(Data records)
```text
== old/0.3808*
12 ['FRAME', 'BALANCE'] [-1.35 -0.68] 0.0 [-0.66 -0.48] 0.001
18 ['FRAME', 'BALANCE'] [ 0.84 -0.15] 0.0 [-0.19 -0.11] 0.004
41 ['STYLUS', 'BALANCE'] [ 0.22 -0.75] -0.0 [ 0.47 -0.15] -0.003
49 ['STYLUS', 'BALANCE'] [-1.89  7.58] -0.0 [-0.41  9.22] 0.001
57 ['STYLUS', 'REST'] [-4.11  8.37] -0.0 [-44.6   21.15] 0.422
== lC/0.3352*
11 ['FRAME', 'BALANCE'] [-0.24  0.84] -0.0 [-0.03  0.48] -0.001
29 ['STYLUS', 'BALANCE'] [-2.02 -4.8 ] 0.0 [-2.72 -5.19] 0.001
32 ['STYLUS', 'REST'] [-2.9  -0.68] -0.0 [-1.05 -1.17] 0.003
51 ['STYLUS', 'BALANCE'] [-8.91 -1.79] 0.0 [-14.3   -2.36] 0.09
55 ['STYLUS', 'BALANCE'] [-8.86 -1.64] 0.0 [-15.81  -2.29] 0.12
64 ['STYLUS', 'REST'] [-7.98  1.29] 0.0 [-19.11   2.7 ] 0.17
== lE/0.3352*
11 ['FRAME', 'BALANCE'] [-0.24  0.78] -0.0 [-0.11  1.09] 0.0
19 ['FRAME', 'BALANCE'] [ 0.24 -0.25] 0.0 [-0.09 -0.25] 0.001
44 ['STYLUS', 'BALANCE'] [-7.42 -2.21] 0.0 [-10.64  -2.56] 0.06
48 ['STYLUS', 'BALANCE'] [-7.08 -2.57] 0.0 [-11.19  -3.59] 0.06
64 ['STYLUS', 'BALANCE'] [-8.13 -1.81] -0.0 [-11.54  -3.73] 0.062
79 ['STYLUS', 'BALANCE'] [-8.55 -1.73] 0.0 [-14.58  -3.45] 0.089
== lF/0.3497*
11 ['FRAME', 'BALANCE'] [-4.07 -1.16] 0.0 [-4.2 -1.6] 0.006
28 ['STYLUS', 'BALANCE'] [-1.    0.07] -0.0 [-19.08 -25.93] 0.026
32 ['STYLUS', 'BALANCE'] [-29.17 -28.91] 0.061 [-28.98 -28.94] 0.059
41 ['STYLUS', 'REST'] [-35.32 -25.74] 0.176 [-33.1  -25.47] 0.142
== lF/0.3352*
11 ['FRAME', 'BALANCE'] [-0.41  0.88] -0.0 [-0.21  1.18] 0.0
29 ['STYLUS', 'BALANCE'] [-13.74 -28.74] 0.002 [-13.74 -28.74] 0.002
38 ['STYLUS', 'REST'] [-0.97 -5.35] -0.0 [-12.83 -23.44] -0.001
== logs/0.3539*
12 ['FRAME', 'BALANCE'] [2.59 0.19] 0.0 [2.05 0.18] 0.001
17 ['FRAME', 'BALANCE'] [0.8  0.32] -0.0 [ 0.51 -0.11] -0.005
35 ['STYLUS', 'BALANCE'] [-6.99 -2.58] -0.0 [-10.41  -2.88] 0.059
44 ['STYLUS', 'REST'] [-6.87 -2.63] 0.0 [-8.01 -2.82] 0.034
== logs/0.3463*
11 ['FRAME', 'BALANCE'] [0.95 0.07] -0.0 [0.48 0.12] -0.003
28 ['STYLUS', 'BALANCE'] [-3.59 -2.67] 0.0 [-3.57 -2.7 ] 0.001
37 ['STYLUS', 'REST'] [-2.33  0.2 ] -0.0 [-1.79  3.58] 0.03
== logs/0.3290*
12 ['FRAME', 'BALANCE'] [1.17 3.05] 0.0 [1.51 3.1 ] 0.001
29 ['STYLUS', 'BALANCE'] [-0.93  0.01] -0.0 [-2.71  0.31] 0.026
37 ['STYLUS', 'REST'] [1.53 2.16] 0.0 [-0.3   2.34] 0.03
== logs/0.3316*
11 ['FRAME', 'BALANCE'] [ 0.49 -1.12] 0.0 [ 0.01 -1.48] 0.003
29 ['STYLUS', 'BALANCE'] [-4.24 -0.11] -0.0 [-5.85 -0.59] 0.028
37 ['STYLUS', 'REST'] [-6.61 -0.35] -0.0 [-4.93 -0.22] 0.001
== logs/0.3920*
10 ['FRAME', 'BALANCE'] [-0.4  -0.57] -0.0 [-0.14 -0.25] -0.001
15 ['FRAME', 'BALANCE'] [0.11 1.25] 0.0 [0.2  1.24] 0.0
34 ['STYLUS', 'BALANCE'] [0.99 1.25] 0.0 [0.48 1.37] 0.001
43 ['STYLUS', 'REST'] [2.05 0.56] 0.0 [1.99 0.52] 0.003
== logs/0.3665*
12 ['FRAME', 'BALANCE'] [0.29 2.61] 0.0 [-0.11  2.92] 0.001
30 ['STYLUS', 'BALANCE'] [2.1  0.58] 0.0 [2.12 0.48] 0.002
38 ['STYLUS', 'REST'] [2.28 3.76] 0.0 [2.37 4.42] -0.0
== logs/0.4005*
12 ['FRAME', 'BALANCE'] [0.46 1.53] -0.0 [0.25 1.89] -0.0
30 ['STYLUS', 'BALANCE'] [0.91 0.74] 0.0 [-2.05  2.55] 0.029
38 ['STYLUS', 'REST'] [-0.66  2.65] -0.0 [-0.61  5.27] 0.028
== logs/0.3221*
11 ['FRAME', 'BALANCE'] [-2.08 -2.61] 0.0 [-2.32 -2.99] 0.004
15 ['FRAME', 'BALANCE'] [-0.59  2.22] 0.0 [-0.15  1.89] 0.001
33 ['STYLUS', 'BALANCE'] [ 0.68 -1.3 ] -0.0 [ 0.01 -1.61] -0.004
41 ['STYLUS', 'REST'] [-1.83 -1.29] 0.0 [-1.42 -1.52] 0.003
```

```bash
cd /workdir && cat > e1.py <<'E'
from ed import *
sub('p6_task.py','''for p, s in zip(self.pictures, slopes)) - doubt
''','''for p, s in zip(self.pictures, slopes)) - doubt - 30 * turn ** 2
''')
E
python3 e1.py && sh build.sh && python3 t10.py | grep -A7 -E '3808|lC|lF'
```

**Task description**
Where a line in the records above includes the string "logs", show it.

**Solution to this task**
== logs/0.3539*
== logs/0.3463*
== logs/0.3290*
== logs/0.3316*
== logs/0.3920*
== logs/0.3665*
== logs/0.4005*
== logs/0.3221*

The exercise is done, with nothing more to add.